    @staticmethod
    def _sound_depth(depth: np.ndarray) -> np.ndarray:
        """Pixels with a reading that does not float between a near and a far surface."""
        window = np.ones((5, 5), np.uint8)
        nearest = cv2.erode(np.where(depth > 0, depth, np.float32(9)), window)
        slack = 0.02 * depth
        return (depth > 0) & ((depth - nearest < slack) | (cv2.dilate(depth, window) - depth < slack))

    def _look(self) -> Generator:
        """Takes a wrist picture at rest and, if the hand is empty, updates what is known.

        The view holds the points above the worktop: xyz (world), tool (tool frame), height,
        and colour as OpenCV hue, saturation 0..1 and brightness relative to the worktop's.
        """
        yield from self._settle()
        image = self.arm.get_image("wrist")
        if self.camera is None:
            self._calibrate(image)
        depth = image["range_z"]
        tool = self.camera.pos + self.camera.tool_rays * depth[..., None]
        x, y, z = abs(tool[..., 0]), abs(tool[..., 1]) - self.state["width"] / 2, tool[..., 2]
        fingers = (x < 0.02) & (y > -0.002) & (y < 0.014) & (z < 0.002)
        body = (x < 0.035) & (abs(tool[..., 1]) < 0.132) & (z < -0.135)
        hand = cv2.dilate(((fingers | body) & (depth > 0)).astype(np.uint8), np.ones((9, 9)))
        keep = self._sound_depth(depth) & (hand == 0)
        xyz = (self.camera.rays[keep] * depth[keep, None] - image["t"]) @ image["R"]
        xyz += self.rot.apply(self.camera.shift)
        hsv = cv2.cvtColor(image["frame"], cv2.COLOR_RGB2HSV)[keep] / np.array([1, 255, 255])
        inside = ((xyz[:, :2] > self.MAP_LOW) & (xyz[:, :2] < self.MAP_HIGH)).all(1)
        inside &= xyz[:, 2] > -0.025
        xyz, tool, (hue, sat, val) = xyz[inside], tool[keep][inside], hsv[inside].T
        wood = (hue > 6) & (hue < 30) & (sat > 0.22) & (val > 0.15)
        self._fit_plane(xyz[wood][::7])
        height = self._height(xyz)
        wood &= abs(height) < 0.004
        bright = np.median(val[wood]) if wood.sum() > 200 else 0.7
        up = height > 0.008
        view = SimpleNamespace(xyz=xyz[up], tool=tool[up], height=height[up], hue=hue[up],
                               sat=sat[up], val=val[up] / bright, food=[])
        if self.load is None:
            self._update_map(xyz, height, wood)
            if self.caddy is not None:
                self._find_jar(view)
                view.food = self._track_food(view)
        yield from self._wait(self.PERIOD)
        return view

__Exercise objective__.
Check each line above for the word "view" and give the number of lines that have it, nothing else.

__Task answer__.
5